Regulatory Affairs Workload Increasing

I would rather have a big burden and a strong back, than a weak back and a caddy to carry life’s luggage

– Elbert Hubbard

I don’t know if you follow the Tufts Center for the Study of Drug Development (CSDD), but they’re always full of good information and analysis of drug development issues.  If you ever read of their reports, I guarantee that you’ll learn something.

In their March/April Impact report, the CSDD said one of their studies concluded that the “regulatory affairs workload at drug development firms has increased dramatically” in recent years.  This study was, in their own words, the “first systematic assessment of global regulatory affairs performance”.  (Regulatory affairs?  Hey, that’s me!)

Lead by CSDD Senior Research Fellow Ken Getz, the study focused on regulatory affairs groups in mid-sized to large, global drug/biologic companies.  In addition to the increase in overall workload, the study also found:

  • Regulatory affairs functions support, on average, 100 major projects per year, two-thirds of which are in clinical research phases.
  • On average, 39% of regulatory staff has more than 10 years of experience. This compares to 9% for clinical staff.
  • Annual average internal staff turnover for regulatory affairs groups was 6.5%, compared to 21% for clinical groups.
  • Companies report that only 5% of staff are contract employees, who are engaged most frequently in connection with dossier compilation.

All of this certainly jibes with our experience, but will an increase in internal regulatory affairs workload lead to a commensurate increase in outsourcing?  Historically, regulatory outsourcing has lagged behind clinical outsourcing.  However can that trend continue if regulatory workload keeps increasing?

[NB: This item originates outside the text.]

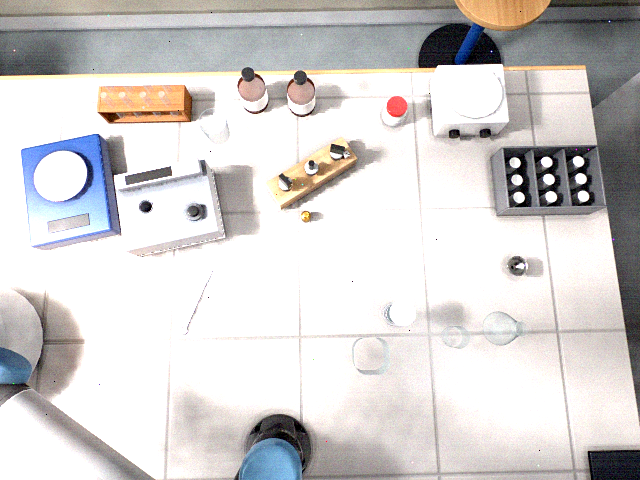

Fierce quoted an interview with Getz on this topic:

“But we heard the same thing about clinical trials a decade ago,” he says. So too for protocol design and NDA preparation. “All were considered more strategic,” Getz says. “But some companies pioneered CROs in that direction.”

Pioneered indeed.  At the risk of introducing my own notions between the lines, we have also observed that some regulatory departments are feeling overworked and under-resourced.  More and more, they are willing to outsource projects that used to be kept close to the chest.  For example, we are seeing an increase in requests for strategic insourcing (an intermediate to full-regulatory-project outsourcing) to help alleviate the pressure that active regulatory affairs groups are experiencing.